Russia To BRING BACK Extinct Woolly Mammoth With Jurassic Park-Style CLONING Facility
RUSSIA is planning a major new £4.5 million cloning facility aiming to bring back to life the extinct woolly mammoth and rhinoceros as well as other long-gone species. Plans for the new Jurassic Park-style “world class paleo-genetic scientific centre” in the world’s coldest city Yakutsk will be unveiled next month when Vladimir Putin hosts a major investment forum.
The cloning laboratories – some sunk deep in the permafrost soil – aim to extend research by Russian scientists who are already working closely with South Korean specialists hoping to restore extinct species.
Yakutsk is capital of diamond-rich Sakha Republic, also known as Yakutia, where 80 percent of finds of samples of Pleistocene and Holocene animals with preserved soft tissues have been made.
The scheme of the new centre will be unveiled at the 4th Eastern Economic Forum hosted by President Putin opening on September 11 in Vladivostok.

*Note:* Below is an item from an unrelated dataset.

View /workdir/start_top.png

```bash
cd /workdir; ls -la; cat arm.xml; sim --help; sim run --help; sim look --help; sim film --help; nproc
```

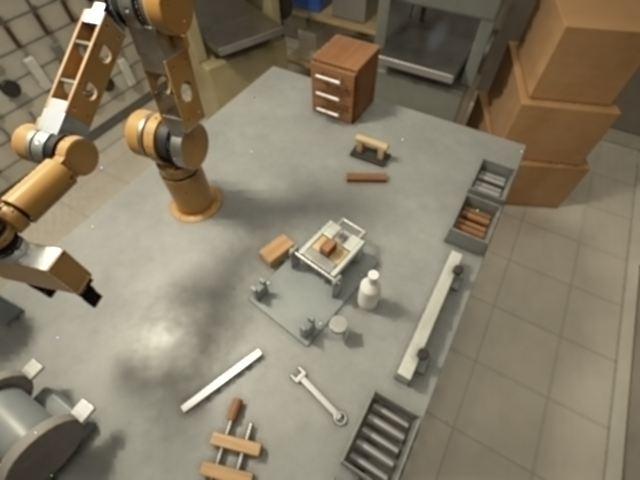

It will “aim to study extinct animals from living cells - and to restore such creatures as the woolly mammoth, woolly rhinoceros, cave lion and breeds of long-gone horses”, reported The Siberian Times.
DNA from the ancient animals has been preserved in remains encased in frozen soil – or permafrost – for tens of thousands of years.
The centre will be based at Russia’s Northern-Eastern Federal University (NEFU) which is seeking investment for the project.
Expert Dr Lena Grigorieva – who drafted plans for the centre – said: “There is no such unique material anywhere else in the world.”
But scientists would also explore ways of helping fight human diseases, she said.
“We study not only Pleistocene animals - another line is the study of the history of settlement of the North-East of Russia,” she said.
"Northern ethnic groups have a unique ancient genetic structure.
“Such studies will help in the study of rare genetic diseases, their diagnosis, prevention.”
The university has existing close cooperation with South Korean SOOAM Biotech Research Foundation, led by cloning expert Professor Hwang Woo-Suk.
There are also links between Russian scientists and Harvard University geneticist Professor George Church who plans to inset woolly mammoth genes into an Asian elephant embryo by 2020.
If successful it will create a mammoth-elephant hybrid and there are plans for the species to roam free in Siberia’s Pleistocene Park, which is seeking to recreate the habitat of the far north of Yakutia when the hairy giants lived.